Krasiczyn
Położony na trakcie Przemyśl-Sanok, w pobliżu przeprawy przez San, zamek w Krasiczynie należy do najpiękniejszych pomników polskiego renesansu. Jego budowę rozpoczął pod koniec XVI wieku Stanisław Krasicki - kasztelan przemyski, potomek przybyłej tu w XVI wieku mazowieckiej szlachty zagrodowej herbu Rogala. Marcin Krasicki, uznawany za jednego z najwybitniejszych wówczas mecenasów sztuki w Polsce, przekształcił surowy zamek obronny wzniesiony przez ojca we wspaniałą, wielkopańską rezydencję.

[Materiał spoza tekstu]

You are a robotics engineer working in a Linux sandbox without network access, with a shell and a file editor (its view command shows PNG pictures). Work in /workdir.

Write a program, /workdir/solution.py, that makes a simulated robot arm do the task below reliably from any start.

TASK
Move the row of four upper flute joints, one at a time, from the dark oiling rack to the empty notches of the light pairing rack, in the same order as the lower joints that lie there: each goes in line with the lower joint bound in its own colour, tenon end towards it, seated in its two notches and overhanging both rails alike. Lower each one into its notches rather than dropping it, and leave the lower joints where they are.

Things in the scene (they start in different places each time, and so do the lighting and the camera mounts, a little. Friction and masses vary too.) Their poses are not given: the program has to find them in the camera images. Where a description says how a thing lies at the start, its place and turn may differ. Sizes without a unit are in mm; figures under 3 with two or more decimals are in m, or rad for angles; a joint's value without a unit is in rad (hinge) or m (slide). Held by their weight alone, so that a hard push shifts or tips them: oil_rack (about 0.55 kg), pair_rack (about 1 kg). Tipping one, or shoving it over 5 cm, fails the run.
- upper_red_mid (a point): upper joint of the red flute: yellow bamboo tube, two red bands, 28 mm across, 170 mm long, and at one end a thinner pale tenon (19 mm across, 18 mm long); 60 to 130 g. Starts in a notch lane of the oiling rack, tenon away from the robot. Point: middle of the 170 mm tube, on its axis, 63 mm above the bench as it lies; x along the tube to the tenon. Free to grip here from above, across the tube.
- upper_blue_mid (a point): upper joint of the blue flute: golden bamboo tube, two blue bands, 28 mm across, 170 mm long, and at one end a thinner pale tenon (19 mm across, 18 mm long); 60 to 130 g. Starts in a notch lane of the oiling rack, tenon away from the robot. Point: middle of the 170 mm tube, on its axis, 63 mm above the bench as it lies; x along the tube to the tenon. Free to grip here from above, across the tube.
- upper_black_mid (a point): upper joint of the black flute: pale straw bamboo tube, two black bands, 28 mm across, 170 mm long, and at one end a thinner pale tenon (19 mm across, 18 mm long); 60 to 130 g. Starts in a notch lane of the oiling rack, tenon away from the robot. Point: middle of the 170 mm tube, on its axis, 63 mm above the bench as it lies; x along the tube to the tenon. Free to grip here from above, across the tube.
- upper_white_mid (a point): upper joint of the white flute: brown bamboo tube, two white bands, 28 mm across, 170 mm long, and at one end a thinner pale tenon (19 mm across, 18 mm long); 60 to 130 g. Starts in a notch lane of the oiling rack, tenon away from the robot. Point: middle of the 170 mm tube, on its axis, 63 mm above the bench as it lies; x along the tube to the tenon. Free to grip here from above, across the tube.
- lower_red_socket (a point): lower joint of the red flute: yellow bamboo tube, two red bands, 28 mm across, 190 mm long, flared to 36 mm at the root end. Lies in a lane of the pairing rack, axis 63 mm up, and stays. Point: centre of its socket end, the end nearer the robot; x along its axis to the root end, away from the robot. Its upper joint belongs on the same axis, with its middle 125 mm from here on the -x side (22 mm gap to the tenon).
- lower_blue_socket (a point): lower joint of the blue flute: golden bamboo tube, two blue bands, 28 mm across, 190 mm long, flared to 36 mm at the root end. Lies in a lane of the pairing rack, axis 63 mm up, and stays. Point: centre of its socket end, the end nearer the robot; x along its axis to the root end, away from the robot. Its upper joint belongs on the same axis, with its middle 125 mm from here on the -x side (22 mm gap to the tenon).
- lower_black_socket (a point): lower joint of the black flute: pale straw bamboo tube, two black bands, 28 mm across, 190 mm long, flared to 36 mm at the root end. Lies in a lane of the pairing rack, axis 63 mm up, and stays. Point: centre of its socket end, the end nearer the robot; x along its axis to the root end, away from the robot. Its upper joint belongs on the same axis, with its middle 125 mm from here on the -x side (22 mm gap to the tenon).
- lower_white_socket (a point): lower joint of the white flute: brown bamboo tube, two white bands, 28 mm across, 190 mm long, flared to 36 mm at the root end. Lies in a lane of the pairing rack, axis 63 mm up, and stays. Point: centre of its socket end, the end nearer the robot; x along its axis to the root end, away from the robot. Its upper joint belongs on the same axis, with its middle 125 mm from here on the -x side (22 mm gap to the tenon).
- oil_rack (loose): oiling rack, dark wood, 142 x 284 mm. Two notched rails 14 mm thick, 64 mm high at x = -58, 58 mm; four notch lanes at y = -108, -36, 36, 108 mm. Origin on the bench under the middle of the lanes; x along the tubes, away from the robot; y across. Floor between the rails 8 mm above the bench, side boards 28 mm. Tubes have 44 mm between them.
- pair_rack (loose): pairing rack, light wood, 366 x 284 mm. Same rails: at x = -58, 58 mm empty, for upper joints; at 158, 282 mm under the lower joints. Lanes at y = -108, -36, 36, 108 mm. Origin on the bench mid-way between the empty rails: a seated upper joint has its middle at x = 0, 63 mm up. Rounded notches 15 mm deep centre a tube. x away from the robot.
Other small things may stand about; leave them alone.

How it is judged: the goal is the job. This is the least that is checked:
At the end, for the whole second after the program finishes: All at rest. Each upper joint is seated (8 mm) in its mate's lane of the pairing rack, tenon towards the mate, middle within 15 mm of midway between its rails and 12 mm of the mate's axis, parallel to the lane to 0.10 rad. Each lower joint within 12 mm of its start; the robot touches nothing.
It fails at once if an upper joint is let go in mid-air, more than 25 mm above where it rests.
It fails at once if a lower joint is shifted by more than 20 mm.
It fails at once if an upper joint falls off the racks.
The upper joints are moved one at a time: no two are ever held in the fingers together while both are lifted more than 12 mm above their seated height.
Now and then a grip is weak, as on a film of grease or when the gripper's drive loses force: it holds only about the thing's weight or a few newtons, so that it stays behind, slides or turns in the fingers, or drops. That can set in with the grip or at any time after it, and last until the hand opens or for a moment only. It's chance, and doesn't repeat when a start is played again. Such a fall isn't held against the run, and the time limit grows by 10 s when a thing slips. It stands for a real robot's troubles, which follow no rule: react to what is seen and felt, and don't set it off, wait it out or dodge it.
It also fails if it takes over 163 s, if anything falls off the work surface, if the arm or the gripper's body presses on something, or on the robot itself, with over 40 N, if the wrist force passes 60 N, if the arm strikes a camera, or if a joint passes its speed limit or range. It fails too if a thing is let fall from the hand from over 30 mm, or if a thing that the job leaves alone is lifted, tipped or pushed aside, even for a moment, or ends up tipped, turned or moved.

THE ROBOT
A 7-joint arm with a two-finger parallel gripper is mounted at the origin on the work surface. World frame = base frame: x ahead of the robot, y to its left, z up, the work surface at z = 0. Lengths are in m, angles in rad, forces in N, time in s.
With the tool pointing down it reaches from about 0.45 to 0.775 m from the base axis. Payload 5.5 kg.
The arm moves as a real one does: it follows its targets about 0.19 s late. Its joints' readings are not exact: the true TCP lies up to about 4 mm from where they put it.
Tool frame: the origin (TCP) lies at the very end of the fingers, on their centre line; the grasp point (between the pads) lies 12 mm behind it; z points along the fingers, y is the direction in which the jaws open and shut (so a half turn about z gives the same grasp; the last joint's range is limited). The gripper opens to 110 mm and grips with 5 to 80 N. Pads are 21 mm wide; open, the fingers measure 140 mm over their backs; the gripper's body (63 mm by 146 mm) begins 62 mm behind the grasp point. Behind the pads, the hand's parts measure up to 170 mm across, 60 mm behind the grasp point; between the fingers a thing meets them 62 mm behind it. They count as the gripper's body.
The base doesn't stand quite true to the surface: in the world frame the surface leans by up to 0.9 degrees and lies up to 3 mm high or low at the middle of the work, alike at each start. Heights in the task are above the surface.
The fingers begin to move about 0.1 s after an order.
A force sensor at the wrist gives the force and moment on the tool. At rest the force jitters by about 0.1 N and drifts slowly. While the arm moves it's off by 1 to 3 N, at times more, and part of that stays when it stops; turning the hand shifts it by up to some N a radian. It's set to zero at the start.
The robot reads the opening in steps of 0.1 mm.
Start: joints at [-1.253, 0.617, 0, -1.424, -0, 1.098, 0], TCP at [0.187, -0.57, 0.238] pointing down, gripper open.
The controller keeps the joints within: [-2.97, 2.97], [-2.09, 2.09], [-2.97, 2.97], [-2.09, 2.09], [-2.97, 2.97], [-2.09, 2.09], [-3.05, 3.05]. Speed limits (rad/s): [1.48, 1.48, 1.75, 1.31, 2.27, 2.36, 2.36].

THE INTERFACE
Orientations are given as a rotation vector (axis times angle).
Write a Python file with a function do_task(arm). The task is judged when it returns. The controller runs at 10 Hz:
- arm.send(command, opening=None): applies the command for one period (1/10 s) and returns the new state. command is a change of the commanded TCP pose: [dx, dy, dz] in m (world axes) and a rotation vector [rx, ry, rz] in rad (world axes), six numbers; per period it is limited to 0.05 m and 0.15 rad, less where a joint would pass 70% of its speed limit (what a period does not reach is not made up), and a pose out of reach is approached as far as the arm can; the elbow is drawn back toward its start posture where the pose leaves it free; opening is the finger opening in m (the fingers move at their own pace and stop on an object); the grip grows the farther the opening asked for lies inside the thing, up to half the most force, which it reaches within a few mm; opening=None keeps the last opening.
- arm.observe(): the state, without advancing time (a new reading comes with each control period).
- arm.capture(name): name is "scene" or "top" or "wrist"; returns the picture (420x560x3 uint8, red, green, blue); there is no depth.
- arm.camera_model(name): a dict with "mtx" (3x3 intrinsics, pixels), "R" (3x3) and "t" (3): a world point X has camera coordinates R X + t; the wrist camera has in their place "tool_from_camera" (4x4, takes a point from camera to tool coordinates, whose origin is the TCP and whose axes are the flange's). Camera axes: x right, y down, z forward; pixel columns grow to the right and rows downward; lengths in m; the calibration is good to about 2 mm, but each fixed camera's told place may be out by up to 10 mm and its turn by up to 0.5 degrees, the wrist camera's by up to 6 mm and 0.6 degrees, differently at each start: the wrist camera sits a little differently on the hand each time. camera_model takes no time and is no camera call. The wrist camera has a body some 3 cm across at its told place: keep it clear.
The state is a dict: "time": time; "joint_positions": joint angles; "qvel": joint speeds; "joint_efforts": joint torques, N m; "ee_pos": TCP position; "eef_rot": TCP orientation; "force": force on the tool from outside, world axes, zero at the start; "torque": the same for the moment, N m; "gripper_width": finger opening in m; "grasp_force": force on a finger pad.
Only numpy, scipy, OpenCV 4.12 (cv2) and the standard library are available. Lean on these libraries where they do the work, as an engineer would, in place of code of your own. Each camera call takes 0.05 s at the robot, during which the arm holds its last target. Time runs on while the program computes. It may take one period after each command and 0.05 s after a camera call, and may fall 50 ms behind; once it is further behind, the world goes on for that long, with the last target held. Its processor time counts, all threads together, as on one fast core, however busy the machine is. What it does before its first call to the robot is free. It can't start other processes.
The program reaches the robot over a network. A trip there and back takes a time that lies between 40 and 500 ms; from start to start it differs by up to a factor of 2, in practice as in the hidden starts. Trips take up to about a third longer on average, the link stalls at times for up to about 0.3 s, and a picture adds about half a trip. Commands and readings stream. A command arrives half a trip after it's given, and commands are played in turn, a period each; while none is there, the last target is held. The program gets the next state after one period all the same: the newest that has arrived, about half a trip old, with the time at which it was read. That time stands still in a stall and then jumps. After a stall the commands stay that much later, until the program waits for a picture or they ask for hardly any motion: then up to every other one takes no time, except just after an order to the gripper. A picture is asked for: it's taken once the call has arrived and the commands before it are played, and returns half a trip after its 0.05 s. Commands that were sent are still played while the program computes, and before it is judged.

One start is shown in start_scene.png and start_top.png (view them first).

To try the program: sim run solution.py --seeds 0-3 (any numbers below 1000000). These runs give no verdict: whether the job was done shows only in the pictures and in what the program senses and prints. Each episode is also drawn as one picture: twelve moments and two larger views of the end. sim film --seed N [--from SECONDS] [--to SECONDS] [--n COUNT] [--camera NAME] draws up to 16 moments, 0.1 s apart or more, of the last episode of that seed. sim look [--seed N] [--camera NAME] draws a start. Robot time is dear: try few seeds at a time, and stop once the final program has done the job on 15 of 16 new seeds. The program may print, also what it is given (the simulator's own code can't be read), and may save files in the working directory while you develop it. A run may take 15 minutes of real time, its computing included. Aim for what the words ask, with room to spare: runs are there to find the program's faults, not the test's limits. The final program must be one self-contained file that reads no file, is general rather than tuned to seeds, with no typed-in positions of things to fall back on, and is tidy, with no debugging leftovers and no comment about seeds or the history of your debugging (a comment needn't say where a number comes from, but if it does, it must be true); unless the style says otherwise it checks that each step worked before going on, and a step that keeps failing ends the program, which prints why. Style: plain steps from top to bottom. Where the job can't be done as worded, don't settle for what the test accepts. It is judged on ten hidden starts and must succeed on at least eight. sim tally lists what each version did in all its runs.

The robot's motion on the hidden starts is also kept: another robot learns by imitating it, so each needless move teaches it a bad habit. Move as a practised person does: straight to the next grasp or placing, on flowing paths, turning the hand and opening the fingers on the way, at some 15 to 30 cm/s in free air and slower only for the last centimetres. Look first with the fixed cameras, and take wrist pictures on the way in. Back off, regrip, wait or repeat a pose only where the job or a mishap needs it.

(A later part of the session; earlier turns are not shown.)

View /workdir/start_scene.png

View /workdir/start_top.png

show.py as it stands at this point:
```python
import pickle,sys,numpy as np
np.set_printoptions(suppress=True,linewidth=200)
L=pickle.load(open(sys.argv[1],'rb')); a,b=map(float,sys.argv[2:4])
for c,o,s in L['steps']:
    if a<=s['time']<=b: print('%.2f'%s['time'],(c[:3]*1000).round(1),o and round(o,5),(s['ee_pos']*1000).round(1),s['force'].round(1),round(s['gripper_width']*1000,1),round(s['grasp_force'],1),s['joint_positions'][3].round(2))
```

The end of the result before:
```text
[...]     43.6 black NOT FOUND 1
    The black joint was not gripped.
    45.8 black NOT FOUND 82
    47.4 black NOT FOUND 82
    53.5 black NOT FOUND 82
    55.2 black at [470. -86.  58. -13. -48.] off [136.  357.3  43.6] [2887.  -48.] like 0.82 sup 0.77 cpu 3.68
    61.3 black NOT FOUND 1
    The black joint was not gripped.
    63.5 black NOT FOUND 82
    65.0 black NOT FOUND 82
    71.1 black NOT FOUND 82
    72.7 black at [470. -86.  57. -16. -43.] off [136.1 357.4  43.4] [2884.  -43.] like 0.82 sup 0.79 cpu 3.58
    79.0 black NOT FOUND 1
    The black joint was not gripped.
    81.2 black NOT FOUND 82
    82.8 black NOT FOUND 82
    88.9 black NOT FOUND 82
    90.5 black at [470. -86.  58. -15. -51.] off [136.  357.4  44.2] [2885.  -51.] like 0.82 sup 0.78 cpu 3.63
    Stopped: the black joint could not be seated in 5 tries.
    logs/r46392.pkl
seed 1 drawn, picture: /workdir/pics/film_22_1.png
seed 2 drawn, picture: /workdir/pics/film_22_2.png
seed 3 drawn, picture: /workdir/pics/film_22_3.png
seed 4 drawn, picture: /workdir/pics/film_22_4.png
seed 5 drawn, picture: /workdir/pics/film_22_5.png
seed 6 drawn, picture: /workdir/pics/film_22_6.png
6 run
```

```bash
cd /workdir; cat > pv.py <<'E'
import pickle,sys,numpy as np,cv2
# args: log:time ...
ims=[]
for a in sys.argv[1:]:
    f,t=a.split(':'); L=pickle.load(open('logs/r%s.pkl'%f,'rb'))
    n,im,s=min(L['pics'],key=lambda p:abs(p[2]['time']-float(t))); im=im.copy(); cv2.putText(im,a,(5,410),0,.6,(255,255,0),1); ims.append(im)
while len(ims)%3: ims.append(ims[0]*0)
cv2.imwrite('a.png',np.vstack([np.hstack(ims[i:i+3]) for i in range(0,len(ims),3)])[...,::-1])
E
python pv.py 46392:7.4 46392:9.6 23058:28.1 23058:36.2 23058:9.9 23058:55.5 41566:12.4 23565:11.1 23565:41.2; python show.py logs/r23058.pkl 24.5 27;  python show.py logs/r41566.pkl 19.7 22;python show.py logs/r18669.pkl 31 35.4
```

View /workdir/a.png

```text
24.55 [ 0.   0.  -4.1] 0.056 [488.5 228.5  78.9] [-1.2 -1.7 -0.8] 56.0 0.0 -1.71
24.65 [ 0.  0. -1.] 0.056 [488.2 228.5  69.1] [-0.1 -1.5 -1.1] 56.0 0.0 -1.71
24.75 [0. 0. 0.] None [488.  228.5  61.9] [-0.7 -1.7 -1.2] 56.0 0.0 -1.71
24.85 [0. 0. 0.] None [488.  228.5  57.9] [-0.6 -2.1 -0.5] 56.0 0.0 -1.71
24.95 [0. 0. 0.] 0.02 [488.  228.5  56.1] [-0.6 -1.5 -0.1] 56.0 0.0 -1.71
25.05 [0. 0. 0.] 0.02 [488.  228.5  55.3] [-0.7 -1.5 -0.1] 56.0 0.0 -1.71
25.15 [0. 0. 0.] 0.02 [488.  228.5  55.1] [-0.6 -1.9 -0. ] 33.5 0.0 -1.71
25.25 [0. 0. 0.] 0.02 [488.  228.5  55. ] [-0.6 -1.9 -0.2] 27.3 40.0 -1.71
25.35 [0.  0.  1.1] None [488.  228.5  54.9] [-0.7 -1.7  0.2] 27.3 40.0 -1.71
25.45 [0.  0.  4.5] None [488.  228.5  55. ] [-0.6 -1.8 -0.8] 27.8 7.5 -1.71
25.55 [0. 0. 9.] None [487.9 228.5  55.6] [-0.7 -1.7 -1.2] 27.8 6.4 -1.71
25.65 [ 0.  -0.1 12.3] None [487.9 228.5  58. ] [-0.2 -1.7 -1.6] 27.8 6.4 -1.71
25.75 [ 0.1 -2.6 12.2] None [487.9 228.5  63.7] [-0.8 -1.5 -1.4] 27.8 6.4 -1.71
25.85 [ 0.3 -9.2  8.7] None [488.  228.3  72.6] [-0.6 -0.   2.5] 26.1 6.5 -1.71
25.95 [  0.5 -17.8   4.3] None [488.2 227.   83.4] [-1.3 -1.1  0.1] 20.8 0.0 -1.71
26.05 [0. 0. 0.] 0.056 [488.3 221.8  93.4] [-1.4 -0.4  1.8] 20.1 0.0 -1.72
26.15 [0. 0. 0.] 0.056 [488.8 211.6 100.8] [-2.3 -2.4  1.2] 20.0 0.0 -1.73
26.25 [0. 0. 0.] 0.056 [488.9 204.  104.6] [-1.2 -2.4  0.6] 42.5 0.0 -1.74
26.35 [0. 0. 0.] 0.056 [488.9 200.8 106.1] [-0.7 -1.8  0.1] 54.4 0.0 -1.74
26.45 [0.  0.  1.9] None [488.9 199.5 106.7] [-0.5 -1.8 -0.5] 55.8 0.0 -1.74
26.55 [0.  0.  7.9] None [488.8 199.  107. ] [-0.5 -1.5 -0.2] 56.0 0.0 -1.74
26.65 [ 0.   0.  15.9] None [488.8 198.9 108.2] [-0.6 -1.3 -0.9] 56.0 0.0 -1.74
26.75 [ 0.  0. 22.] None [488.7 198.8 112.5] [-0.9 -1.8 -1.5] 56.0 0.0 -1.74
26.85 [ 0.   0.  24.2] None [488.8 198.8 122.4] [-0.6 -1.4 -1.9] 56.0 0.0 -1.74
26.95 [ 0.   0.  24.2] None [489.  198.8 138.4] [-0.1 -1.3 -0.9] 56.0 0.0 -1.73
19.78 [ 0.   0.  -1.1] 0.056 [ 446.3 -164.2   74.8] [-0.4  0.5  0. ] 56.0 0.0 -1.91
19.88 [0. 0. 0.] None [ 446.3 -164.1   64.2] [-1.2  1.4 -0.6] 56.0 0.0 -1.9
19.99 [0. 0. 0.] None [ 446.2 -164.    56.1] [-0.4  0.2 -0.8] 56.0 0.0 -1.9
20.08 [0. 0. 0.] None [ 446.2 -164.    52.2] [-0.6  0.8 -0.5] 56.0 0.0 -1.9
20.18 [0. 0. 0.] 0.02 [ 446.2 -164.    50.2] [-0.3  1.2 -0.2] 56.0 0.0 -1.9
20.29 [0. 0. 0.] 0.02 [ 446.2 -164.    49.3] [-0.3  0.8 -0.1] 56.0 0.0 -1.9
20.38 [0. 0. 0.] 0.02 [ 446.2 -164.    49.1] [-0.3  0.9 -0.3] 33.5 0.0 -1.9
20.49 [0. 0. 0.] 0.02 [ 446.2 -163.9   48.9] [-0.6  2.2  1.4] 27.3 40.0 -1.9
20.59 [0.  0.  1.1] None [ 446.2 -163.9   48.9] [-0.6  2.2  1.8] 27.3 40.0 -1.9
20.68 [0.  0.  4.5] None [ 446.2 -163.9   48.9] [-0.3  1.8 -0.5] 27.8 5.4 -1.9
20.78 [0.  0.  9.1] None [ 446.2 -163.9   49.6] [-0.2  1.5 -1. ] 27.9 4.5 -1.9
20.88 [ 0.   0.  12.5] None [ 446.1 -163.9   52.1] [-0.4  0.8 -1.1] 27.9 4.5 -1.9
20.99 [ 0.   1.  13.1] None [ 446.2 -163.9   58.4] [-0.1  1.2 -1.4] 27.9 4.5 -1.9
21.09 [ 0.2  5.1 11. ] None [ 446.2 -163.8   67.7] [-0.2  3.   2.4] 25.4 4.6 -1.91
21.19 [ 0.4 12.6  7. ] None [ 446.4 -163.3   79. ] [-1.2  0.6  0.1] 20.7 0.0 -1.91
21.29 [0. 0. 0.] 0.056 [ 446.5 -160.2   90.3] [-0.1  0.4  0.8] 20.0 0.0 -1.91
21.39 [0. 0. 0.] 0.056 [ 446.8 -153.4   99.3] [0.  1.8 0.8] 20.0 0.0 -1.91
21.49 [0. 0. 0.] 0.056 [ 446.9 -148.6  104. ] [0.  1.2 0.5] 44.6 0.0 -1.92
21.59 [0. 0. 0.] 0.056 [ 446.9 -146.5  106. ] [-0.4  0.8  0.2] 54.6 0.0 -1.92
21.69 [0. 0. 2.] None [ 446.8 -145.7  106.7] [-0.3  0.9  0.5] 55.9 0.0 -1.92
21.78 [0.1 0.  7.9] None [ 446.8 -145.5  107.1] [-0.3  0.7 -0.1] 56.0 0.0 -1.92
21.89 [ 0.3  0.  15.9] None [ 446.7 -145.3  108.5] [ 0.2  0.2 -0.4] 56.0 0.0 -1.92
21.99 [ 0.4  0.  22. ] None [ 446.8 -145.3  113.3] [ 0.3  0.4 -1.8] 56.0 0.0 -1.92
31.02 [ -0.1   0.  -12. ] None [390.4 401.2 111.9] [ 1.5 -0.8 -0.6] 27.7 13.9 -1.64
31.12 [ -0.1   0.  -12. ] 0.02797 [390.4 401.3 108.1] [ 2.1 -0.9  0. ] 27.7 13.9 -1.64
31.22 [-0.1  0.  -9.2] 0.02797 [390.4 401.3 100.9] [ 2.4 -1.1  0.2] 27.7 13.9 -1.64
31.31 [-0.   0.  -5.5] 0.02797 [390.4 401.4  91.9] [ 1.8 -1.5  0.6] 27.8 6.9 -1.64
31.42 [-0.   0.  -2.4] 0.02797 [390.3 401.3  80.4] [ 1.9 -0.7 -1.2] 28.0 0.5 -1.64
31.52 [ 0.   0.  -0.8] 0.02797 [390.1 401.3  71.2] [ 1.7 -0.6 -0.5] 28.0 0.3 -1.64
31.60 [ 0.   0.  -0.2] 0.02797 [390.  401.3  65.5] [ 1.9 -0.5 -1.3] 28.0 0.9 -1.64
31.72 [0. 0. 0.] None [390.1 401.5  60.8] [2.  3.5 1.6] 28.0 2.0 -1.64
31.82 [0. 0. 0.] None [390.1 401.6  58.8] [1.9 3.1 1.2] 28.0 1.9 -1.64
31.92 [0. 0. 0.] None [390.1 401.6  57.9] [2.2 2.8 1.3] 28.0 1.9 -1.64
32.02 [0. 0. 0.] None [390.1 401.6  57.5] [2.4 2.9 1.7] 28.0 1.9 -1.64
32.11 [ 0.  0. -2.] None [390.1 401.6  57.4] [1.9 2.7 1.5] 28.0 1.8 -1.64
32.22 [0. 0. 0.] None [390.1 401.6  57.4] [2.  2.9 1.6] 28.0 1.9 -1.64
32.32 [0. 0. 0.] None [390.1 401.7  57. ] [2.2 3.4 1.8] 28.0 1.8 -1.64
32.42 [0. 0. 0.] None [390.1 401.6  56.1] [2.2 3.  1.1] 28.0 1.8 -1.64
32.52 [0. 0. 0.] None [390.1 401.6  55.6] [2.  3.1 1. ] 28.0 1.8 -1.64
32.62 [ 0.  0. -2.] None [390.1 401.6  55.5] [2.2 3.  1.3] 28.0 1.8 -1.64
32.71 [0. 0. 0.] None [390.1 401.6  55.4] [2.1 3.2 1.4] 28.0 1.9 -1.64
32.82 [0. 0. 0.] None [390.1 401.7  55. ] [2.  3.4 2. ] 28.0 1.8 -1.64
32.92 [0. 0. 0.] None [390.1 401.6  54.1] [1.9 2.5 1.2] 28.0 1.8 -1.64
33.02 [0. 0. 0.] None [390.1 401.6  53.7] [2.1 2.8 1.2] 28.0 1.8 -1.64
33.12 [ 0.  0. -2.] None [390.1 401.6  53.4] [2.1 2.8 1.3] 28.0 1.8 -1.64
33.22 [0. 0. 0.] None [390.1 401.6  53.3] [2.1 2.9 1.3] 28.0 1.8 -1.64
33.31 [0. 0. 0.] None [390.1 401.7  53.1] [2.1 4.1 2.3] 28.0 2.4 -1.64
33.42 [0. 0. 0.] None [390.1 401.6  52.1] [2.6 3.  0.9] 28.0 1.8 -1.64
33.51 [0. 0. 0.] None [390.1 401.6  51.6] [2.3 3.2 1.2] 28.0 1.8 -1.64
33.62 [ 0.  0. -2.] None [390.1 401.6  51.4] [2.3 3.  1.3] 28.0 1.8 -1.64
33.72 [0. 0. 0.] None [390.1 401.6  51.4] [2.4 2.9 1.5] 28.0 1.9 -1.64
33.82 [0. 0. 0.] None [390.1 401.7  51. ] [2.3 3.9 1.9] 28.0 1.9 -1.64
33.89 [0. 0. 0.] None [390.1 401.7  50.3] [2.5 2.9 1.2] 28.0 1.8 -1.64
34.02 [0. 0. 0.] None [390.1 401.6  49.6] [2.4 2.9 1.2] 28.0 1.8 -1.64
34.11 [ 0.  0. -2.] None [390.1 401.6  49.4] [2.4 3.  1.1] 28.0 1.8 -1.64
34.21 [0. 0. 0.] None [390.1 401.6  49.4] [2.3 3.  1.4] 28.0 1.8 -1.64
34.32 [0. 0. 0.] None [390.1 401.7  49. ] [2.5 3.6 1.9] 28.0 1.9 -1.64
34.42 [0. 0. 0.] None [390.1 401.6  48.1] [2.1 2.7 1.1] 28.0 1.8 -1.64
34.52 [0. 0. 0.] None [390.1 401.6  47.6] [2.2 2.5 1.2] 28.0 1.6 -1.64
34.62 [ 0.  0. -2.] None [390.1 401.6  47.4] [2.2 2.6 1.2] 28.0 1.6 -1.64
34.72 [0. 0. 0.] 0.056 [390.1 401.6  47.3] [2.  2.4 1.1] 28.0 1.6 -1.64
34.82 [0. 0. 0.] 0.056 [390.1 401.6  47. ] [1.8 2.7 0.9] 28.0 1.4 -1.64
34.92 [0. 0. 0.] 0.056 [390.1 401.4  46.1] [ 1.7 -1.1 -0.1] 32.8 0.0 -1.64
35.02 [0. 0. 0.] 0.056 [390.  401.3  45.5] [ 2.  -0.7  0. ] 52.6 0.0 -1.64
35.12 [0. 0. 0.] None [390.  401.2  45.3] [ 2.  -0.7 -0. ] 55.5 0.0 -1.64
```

- Zamek, pomimo licznych pożarów i wojen, zachował prawie niezmienioną sylwetkę, jaką nadano mu na początku XVII wieku. Wybudowany w formie czworoboku zorientowany został ścianami według stron świata. W narożach stoją cztery cylindryczne baszty: Boska, Papieska, Królewska i Szlachecka (Rycerska). Prostokątny, rozległy dziedziniec otaczają od północy i wschodu skrzydła mieszkalne, a od południa i zachodu mury kurtynowe zakończone piękną, ażurową attyką. Pośrodku skrzydła zachodniego znajduje się przedbramie z bramą i kwadratową Wieżą Zegarową. Tędy przez zwodzony, a później kamienny most, prowadziła droga z istniejącego niegdyś miasta do zamku.
Jednym z najcenniejszych elementów architektonicznych zamku jest mieszcząca się w Baszcie Boskiej kaplica przyrównywana do Kaplicy Zygmuntowskiej na Wawelu. Na uwagę zasługują również bogato rzeźbione portale, loggie, arkady i unikalne dekoracje ścienne, tzw. sgraffita (ich całkowitą powierzchnię oblicza się na około 7000 m2).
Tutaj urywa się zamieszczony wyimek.